This entry is a follow up to the previous one I wrote last week titled: What’s Worth More: Online Eyeballs or Digital Media Content written right about the time the drums of war between Google and Viacom were being heard ’round the world. As the whole world knows by now, Google finally got sued over its subsidiary’s (YouTube) claimed copyright infringement of Viacom’s content. Many experts in the field had anticipated that YouTube would eventually get sued (including Google…the company set aside a couple of hundred million dollars as part of the YouTube acquisition to fight copyright infringement litigation) for allowing its users to upload video content on the site, with little to no screening of the content to make sure such content truly belongs to the user uploading “the stuff”.

What’s a kicker to me is that both Google and Viacom were rumored to be in serious negotiations to put Viacom’s content on the YouTube site, in exchange for some type of revenue guarantee by Google, just before it fell apart last week. Google is known in the search industry for paying top dollar to partners to become their exclusive provider of Web Search solutions (that includes web search and sponsored listings), see Google press release Time Warner’s AOL and Google to Expand Strategic Alliance.
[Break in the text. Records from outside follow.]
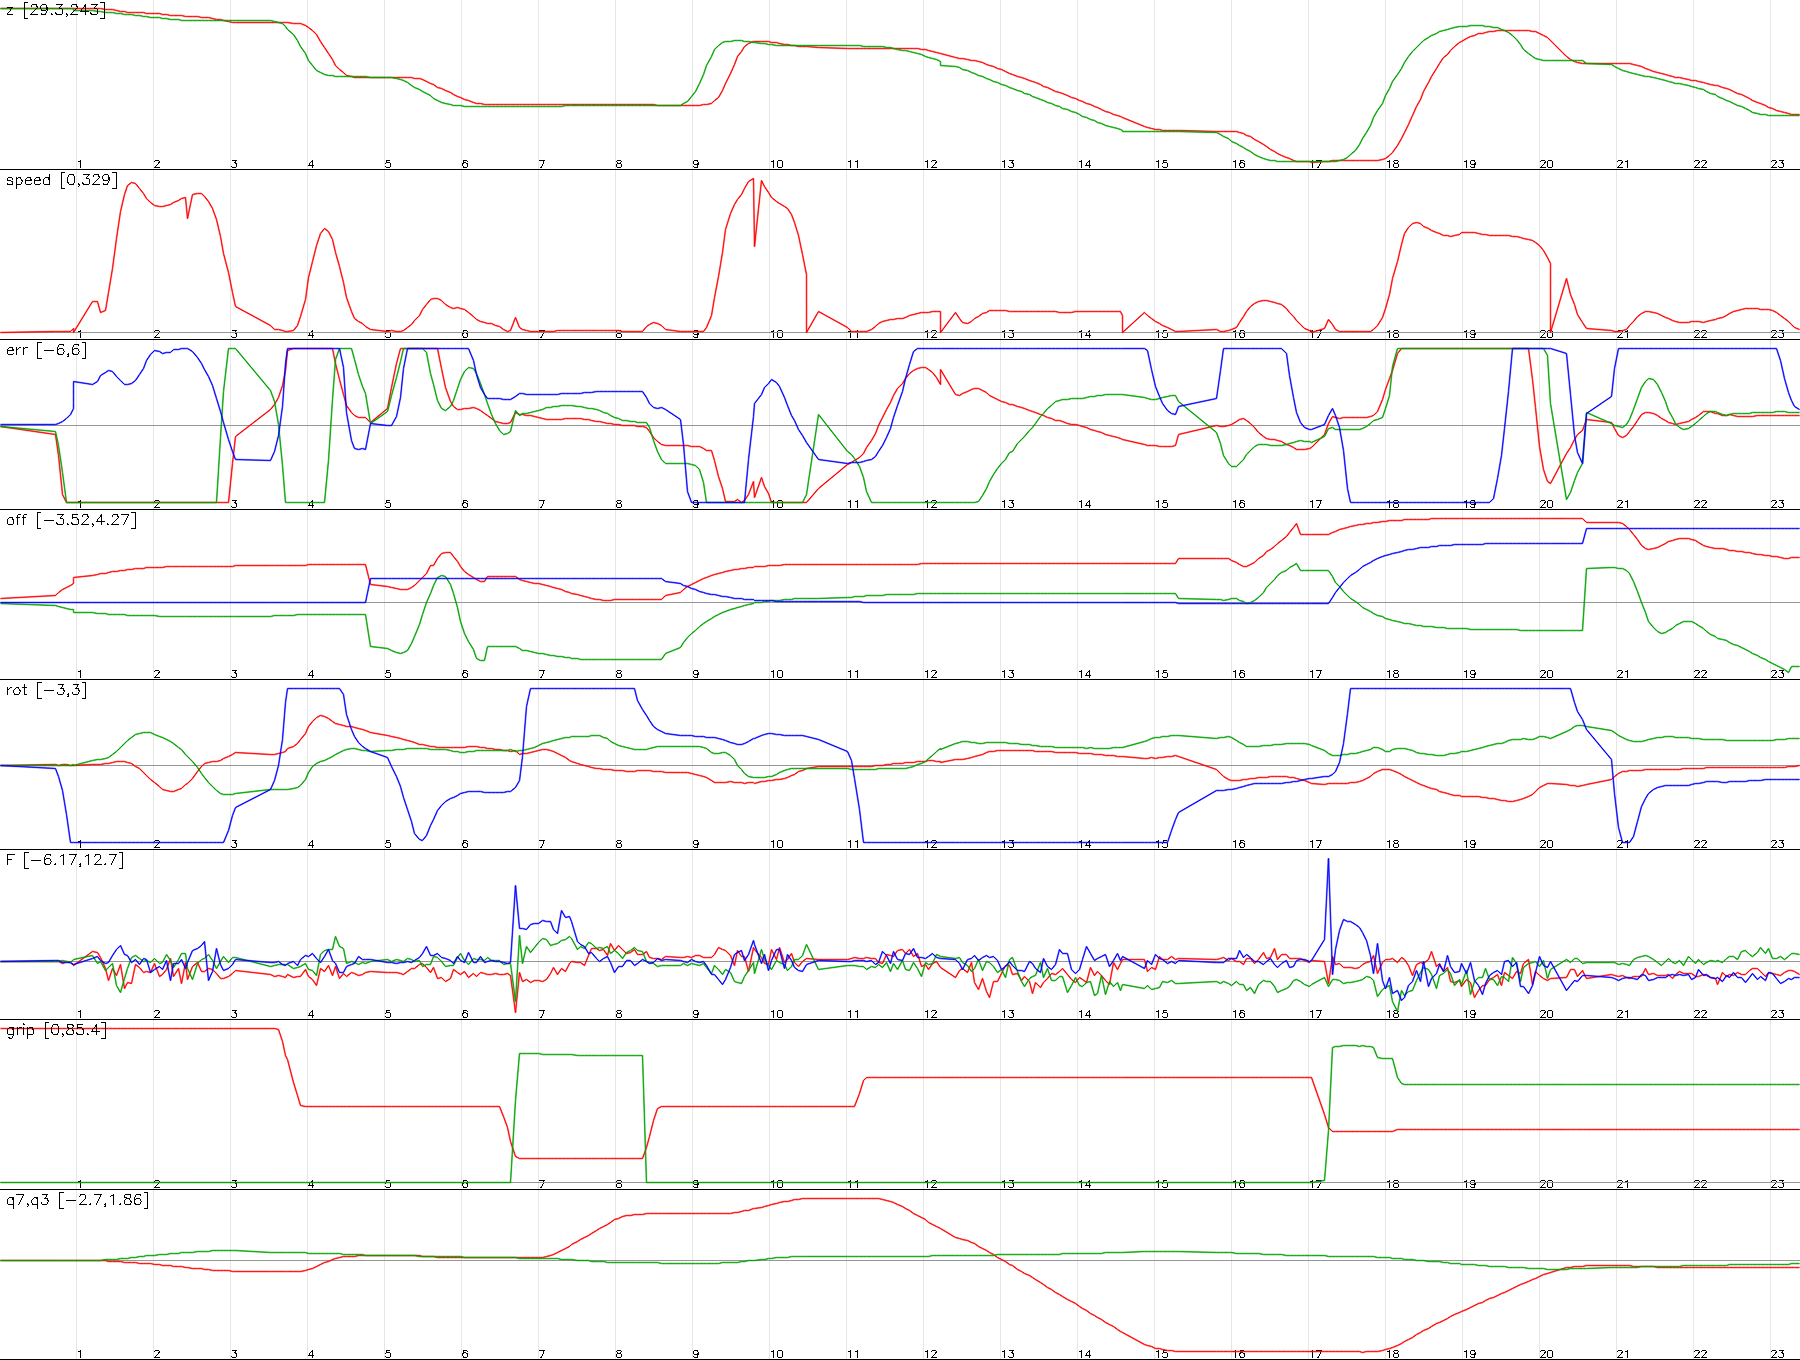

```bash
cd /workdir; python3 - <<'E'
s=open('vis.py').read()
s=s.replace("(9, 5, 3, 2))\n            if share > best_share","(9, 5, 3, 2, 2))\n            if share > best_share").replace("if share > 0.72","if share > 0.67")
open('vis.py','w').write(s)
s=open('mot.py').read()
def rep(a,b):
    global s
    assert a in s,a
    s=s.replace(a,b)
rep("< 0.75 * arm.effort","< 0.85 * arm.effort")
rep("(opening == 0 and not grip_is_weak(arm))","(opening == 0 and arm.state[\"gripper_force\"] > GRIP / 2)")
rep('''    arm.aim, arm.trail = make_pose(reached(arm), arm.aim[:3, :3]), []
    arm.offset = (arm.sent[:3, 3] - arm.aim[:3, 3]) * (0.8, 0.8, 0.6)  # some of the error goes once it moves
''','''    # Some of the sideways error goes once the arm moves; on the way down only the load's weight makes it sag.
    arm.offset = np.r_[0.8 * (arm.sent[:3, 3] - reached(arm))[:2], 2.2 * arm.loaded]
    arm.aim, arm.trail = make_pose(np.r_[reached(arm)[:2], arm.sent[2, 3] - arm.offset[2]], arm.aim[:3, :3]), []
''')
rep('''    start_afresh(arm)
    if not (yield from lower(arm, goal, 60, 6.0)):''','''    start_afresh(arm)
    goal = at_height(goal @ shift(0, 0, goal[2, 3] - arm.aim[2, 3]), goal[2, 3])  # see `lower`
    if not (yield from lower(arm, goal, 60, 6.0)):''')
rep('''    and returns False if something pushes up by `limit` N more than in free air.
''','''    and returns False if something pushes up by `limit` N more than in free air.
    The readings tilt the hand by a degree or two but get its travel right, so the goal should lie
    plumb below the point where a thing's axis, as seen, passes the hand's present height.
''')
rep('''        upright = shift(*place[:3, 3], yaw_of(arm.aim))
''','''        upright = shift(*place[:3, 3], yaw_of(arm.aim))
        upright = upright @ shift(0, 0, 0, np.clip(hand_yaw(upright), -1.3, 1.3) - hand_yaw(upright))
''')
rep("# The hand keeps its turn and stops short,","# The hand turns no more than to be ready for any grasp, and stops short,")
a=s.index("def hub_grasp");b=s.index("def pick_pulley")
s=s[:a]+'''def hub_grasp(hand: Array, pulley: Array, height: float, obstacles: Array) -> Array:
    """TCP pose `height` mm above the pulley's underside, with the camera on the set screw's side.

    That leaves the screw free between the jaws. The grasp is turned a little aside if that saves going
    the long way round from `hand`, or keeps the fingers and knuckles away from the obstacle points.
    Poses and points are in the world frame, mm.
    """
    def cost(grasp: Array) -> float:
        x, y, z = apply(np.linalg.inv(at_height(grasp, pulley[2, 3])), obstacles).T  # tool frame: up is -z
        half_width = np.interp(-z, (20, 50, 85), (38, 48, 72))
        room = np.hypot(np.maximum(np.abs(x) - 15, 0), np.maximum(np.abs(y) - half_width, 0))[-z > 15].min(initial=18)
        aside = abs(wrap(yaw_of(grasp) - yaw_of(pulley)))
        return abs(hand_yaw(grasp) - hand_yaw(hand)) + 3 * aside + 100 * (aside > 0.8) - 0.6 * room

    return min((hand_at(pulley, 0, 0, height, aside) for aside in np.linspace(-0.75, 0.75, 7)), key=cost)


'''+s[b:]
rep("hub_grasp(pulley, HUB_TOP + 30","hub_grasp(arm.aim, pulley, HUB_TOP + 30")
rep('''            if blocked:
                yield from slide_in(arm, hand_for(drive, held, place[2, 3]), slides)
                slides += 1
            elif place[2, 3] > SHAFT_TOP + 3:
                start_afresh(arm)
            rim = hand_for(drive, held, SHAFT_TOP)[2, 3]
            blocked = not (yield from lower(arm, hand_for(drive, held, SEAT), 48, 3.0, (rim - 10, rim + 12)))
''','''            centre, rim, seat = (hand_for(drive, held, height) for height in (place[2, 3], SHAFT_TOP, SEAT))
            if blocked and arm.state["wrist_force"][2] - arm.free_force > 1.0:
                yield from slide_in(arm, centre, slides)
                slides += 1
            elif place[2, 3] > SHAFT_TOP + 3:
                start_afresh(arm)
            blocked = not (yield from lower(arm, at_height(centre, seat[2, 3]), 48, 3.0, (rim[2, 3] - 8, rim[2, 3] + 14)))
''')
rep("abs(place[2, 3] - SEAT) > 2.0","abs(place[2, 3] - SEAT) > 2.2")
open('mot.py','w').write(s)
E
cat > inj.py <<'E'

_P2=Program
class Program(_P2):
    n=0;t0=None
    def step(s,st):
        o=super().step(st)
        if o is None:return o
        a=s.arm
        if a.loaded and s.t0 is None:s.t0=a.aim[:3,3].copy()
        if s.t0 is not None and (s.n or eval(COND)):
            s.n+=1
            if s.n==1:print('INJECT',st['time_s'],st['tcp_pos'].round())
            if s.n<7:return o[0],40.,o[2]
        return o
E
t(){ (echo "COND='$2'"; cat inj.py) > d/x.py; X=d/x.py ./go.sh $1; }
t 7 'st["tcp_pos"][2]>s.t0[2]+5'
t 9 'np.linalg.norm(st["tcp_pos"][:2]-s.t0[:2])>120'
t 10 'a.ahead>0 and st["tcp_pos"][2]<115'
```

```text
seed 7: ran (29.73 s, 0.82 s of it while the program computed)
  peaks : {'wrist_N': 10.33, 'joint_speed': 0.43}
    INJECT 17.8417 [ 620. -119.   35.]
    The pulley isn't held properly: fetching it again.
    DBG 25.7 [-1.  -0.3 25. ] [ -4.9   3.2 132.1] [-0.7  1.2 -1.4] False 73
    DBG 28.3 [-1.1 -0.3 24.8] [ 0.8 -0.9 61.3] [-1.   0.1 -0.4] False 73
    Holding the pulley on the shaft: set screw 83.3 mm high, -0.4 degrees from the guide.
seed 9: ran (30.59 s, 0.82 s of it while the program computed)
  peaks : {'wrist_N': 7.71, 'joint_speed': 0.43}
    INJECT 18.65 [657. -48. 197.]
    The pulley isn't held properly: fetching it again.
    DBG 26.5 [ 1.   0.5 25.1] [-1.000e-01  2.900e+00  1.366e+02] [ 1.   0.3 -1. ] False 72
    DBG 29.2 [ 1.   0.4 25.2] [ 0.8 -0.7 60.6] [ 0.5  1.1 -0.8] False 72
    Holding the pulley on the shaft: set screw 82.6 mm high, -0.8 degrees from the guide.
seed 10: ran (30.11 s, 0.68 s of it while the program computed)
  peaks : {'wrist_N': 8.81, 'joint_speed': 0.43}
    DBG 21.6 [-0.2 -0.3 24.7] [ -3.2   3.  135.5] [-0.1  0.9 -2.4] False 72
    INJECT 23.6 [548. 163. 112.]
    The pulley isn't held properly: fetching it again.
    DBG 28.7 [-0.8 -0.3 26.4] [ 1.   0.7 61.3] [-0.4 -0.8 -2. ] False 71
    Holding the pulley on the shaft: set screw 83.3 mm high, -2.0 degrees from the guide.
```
It’s not hard to imagine that Viacom tried to arm wrestle Google and get them to agree to some outrageous revenue guarantees in exchange for Viacom’s content.

If that’s how the negotiations between these two companies happened, well I don’t think Google was ready to open its wallet and sign that big fat check as they’ve done in the past. In the absence of a negotiated agreement, often times companies resort to suing other companies claiming all sorts of outrageous violations to see if one sticks in front of a judge. In the case of Viacom, I find it hard to believe a judge is going to buy their claim. Viacom’s lawyers and executive team rolled the diced to go for the big pay check. In the end, when all this mess is settled, I think they’re going to wish they had taken Google’s offer, whatever that was.